Thursday, June 28, 2012

June 28, 2012: Mass Market Fiction

[As summer gets underway, this week’s series will be on American Studies topics connected to summer jobs I’ve worked. Your experiences, thoughts, and job stories—good, bad, or ugly—very welcome in comments, and for another crowd-sourced post this weekend!]
On the worst and best things I was asked to do during my summer at a Waldenbooks.
There are all sorts of reasons for those us who care about literature to resist creating or reinforcing any strict or clear dichotomy between “literary” (or “highbrow”) and popular literature, but perhaps the most significant is this: such a dichotomy simply doesn’t stand up to any knowledge of actual literary history. Some (if not indeed the vast majority) of the most consistently canonized and studied authors, those whom we most associate with “literature” itself—from Shakespeare to Dickens, Dante to Flaubert, Hawthorne to Faulkner—were deeply concerned with popular success and sales; even those authors who were more overtly and famously ambivalent about those questions, such as Emily Dickinson, tended (as did Dickinson) to hope for an audience, to work to find one, to seek publication. To write, in many ways, is quite fundamentally to entertain those hopes and goals (among many others, of course); and while they mean very different things for distinct authors, eras, genres, and situations, it’s simply inaccurate to suggest that they are relevant only to certain “popular” genres or authors.
Yet if you spend a few months working at a Waldenbooks, as I did in Lexington, Massachusetts in the summer after my junior year in college, you do come to see some of the least attractive sides to the business of popular literature. Waldenbooks, like its main competitor B. Dalton (both of which are no longer in business, forced out mostly by Amazon.com), was a prime example of what I would call “mall bookstores”—small stores designed not for browsing or discovering, and certainly not for reading or lingering, but for finding and buying the moment’s most popular books. And one of my weekly jobs at the store reflected those priorities with particular force—I was provided with a list of particular books to pull off and our shelves, those that were not selling well enough; and when it came to the mass market paperbacks on the list, I was asked moreover to tear over the covers, return only them, and throw the books themselves away, guaranteeing that they could never be legitimately re-sold. It was a genuinely painful thing for me to do, piling all those books in a giant trash bag each week—and it felt like the ultimate illustration of what a bottom-line mentality can mean for bookselling.

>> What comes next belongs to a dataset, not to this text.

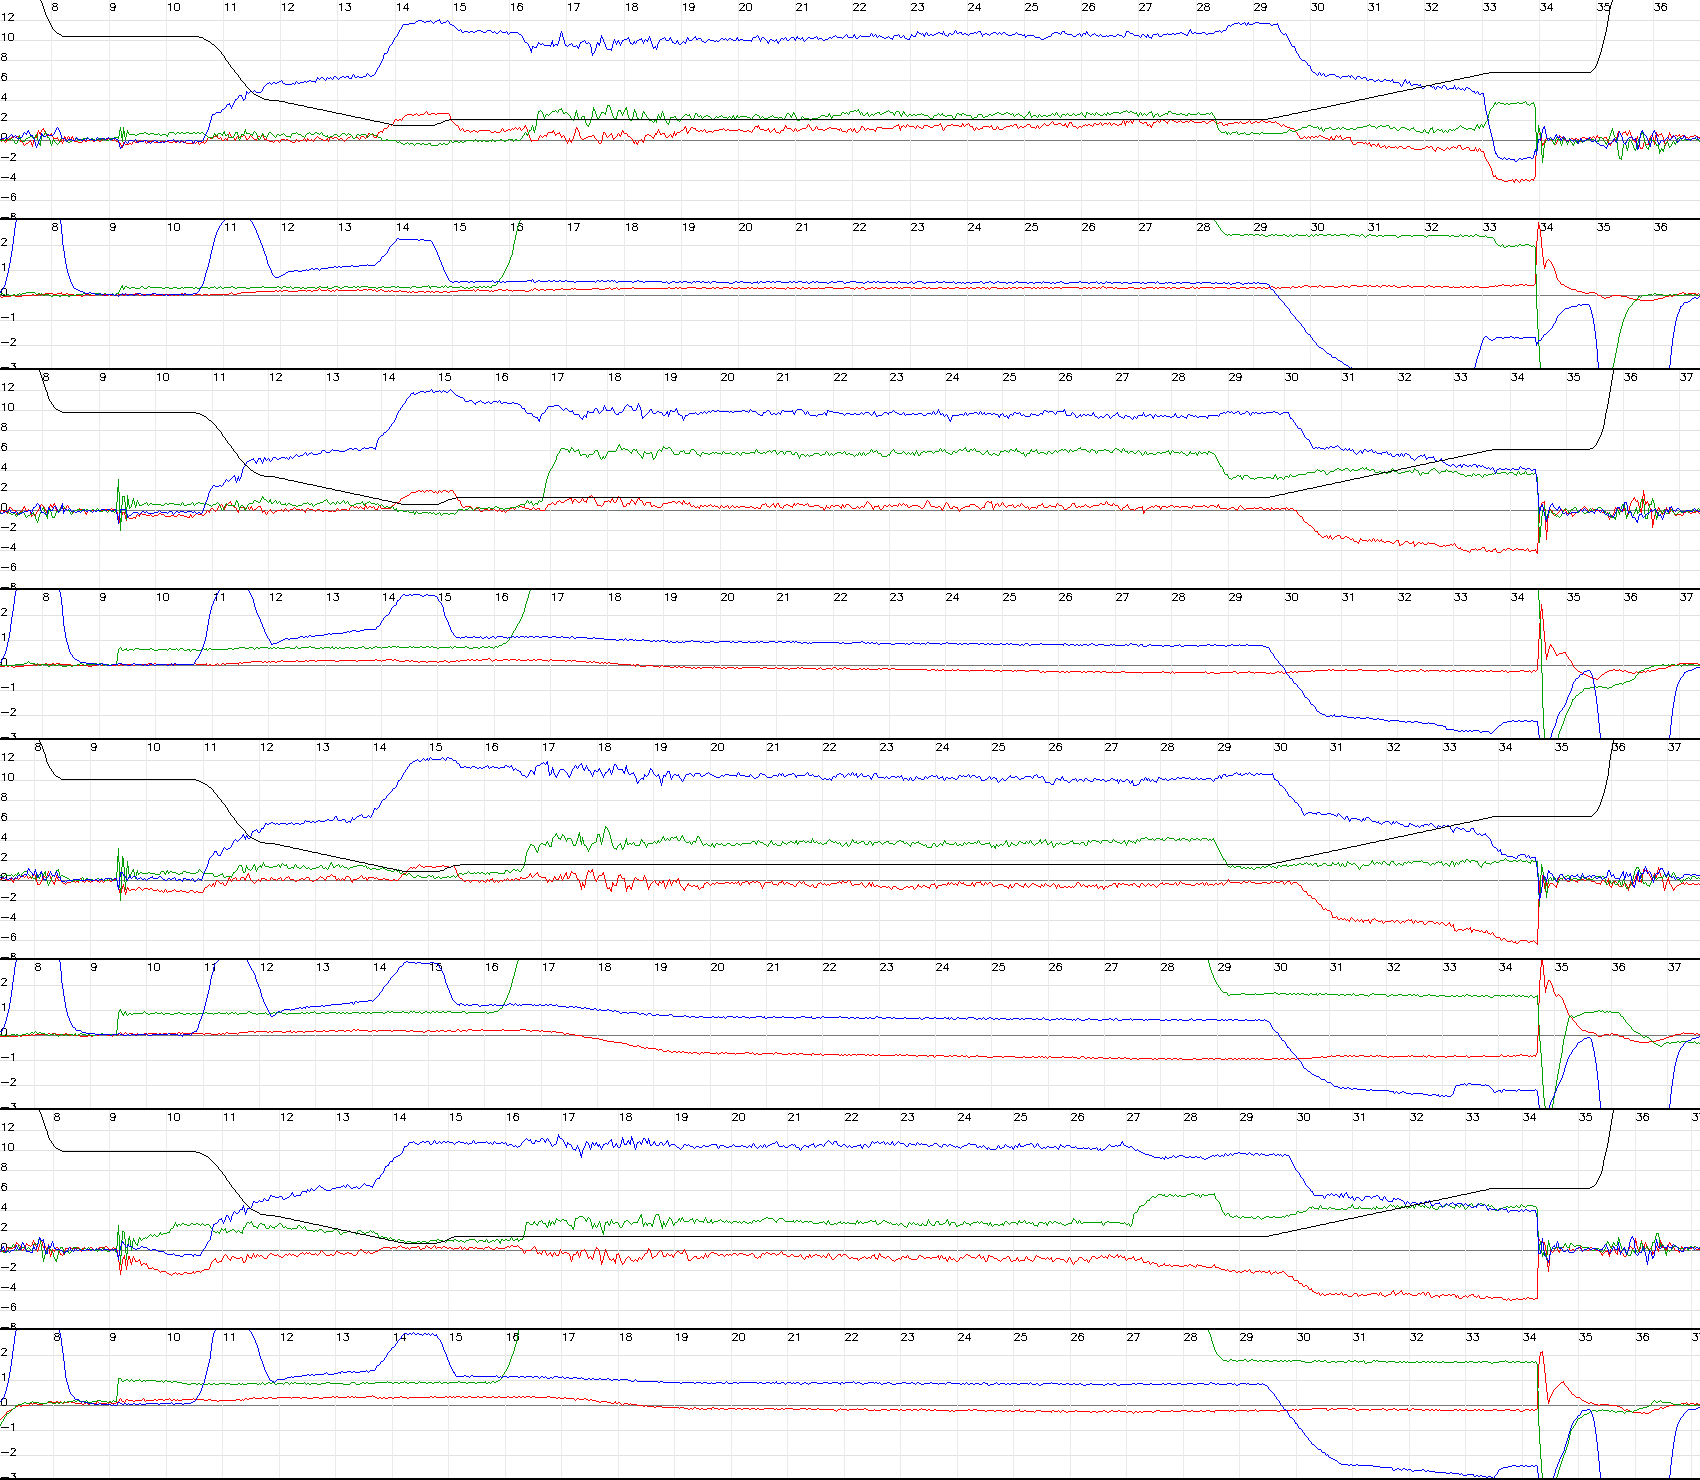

That mentality was clearly driving Waldenbooks as a corporation—hence my other least-favorite required role, asking every single customer if they wanted to buy one of our frequent buyer cards and being rewarded or penalized depending on how many I sold. But it didn’t necessarily drive my daily interactions in the store, my conversations with the customers, and in fact those interactions tell a very different story. Time and again I would be asked to recommend new authors or books, to build on an existing experience (“I really enjoyed book X,” “I’m a fan of Y,” and so on) and help a customer find new passions. The experience allowed me, after a few years of studying literature in an academic setting, to remember the core of the literary experience: pleasure reading, the enjoyment and power that creative works of all kinds can and do provide for us. And it reminded me that at the heart of popular literature is neither sales nor publishing, nor the bottom lines of corporations, but the enduring and vital nature of that experience, on an individual and a communal level. Sure, I would have loved to keep all those cover-less books and leave ‘em in boxes out front, to find new readers as well; but Waldenbooks renewed my faiths in reading and in books much more than it undermine them.
Final summer job connection tomorrow,
Ben
PS. What do you think? Jobs in and around the literary or writing worlds you’d highlight?
6/28 Memory Day nominee: Esther Forbes, the talented and prolific novelist whose children’s books, set both in her native Worcester (MA) and in some of the most significant eras of American history, won her numerous awards and have continued to find an audience into the 21st century.